EU pushes UK to budge at 'critical stage' in Brexit talks
By Gabriela Baczynska and Marine Strauss BRUSSELS (Reuters) - The European Union demanded 'substantive' movement on Tuesday from Britain on fisheries, dispute settlement and guarantees of fair competition in their talks on a post-Brexit trade deal, with Germany saying they were at a 'critical stage'.
By Gabriela Baczynska and Marine Strauss
BRUSSELS (Reuters) - The European Union demanded "substantive" movement on Tuesday from Britain on fisheries, dispute settlement and guarantees of fair competition in their talks on a post-Brexit trade deal, with Germany saying they were at a "critical stage".
France said the 27-nation bloc must not yield on fishing rights, while Ireland - the EU member most exposed to any abrupt economic split at the end of the year - said Britain was running out of time to seal the terms of a deal.
Britain, the world's sixth-biggest economy, left the EU in January and has since been locked in painstaking talks with the world's largest trading bloc to keep trade flowing freely.
EU leaders hold a summit in Brussels on Thursday and Friday to assess progress, and British Prime Minister Boris Johnson has also said he wants to know by Oct. 15 if a deal can be reached.
The European affairs minister of Germany - current holder of the bloc's rotating presidency - said the EU was working hard for a deal but was ready if necessary to trade from 2021 without an accord.
"We are at a very critical stage in the negotiations and we are extremely under pressure," Michael Roth told his 26 fellow ministers. "In terms of substance we have not really made progress."
"We expect substantial progress by our friends in the United Kingdom in key areas: in particular on governance, 'level playing field' and fisheries."
Roth said the EU would step up contingency planning in case of failure in the negotiations on a new partnership - which is meant to cover many areas from trade to transport and nuclear ties - from Jan. 1, when London's post-Brexit standstill transition ends.
A trillion euros of annual trade are at stake.
Johnson's spokesman reiterated Britain's stance that it wants a deal "on the right terms": "... if we can't get there we are ready and willing to move forward with an Australian-style outcome which holds no fear."
The bulk of Australia's exports to the EU are subject to tariffs and quotas set under World Trade Organization terms.
LONG ROAD, LITTLE TIME
Johnson, a key face of the 2016 Brexit campaign, has spoken with French President Emmanuel Macron and German Chancellor Angela Merkel in recent days, and was due to speak on Wednesday with the head of the EU's executive, Ursula von der Leyen.
On Tuesday, Merkel said a deal was "in the interests of all" but also flagged the need to prepare for a no-deal outcome.

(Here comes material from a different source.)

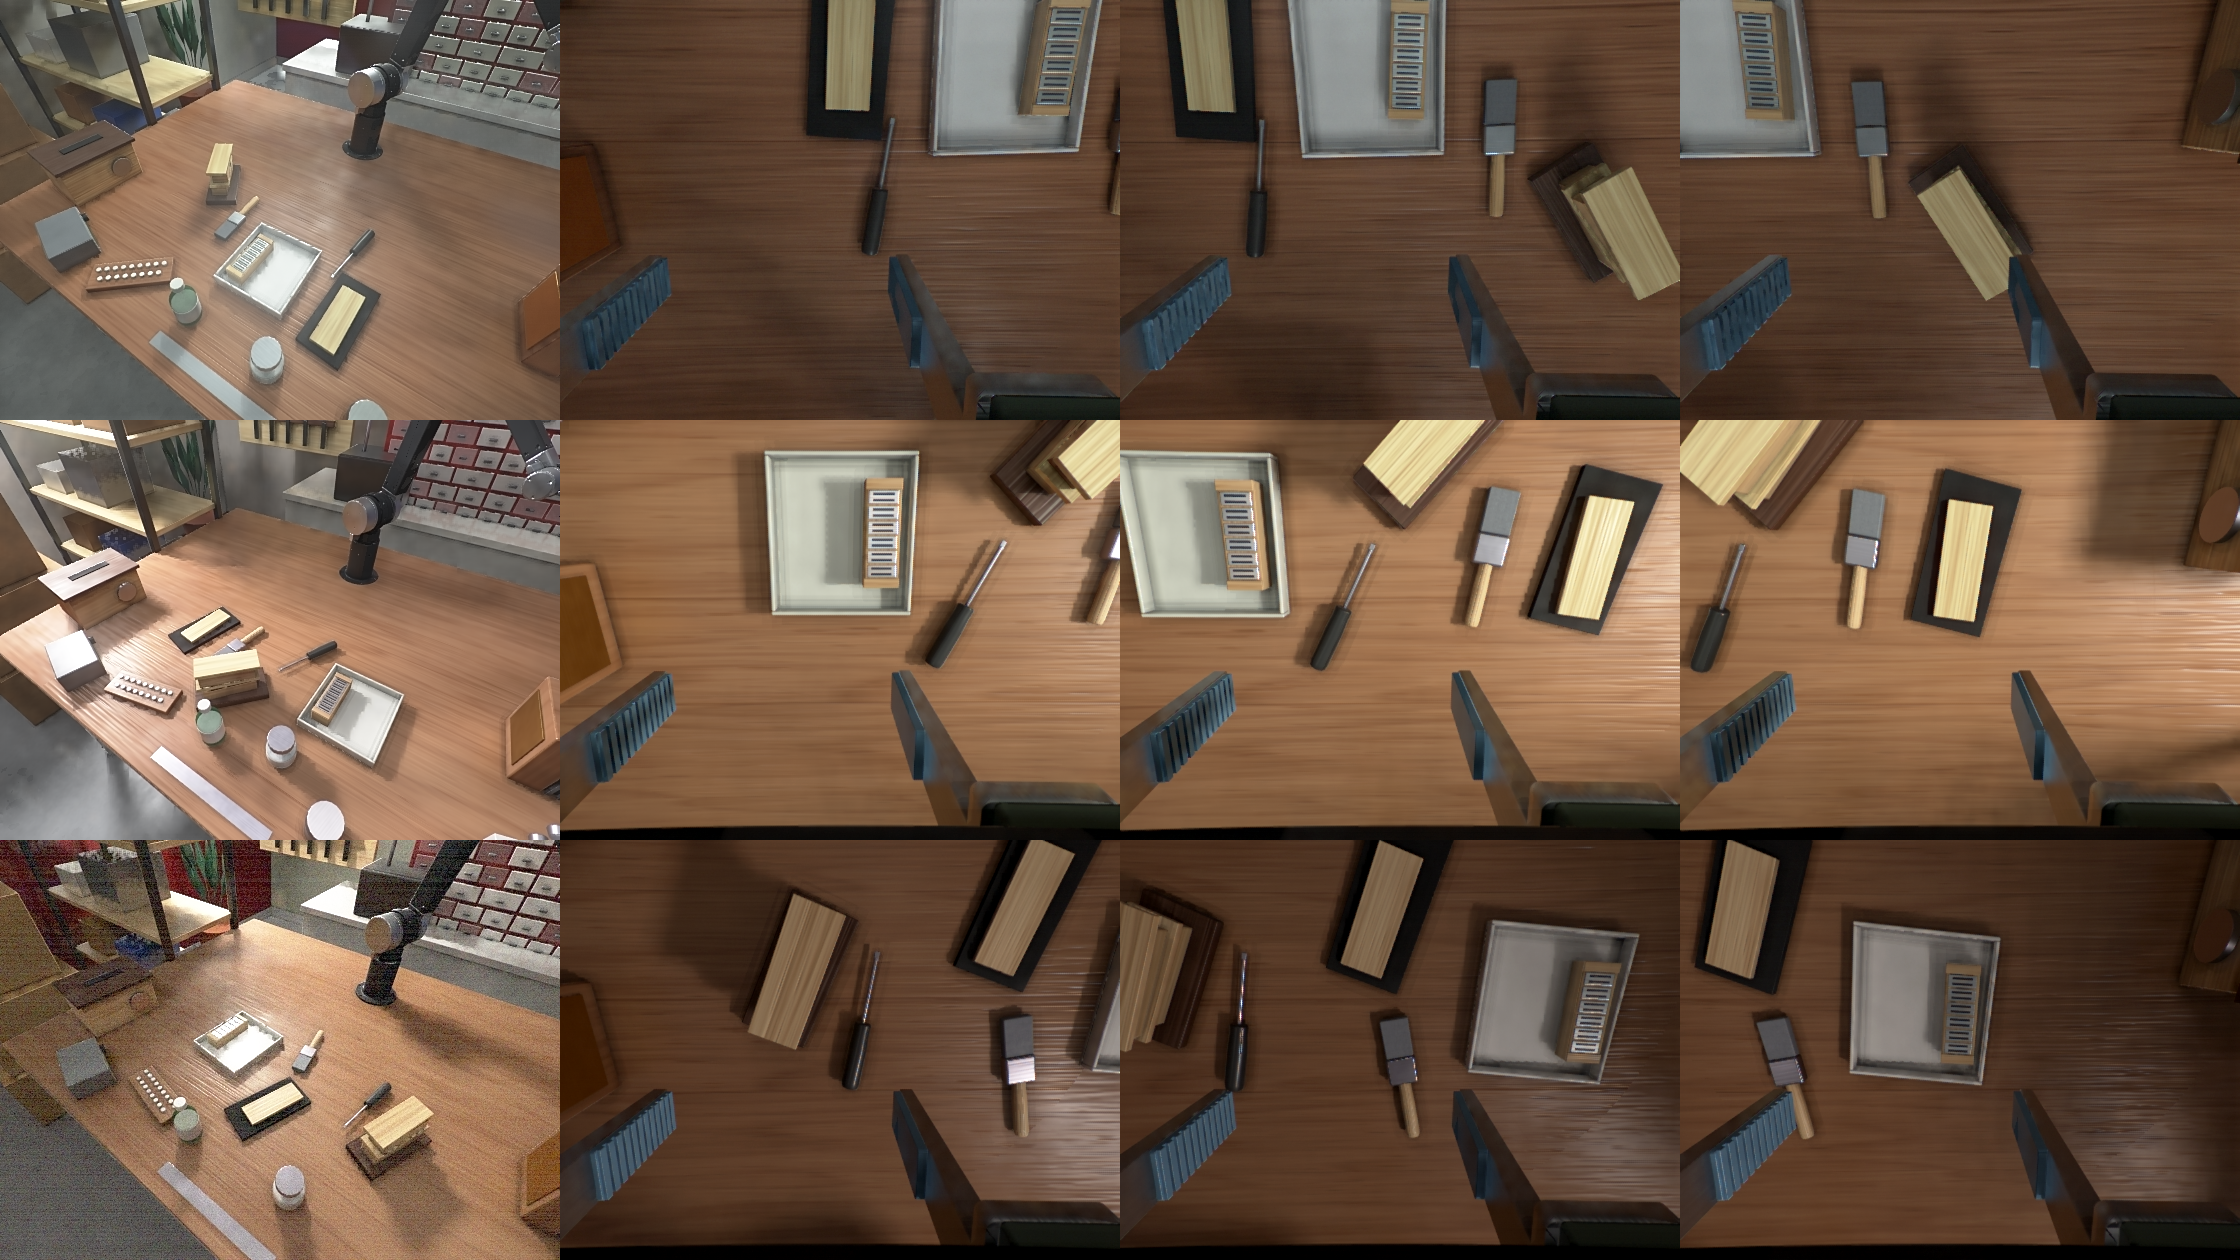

The EU's chief Brexit negotiator Michel Barnier has been downbeat in his assessment of progress, an EU diplomat said: "It is far from sufficient. 'Level playing field', fisheries and enforcement measures remain the key controversial issues."
France has shown little willingness to compromise over future access to fishing waters and sharing quotas, despite growing pressure from others in the EU to help unlock a deal.
French Europe Minister Clement Beaune said the EU must be "very firm" on its priorities, and that safeguards of fair competition were a must to access the EU's internal market of 450 million people without trade barriers.
Macron is expected to hammer home that message at the summit. But, with markets increasingly jittery, the EU leaders also appear certain to grant Britain time for more talks.
"The road ahead is still long and we have little time," said another EU diplomat.
The EU says a deal must be agreed this month to leave time for ratification by the European Parliament. However, EU diplomats told Reuters the bloc was gearing up to negotiate until mid-November to avoid being assigned blame for any fiasco.
"We will negotiate until the last minute," said Konrad Szymanski, European affairs minister of Poland, one of the EU states most keen to keep close ties with Britain.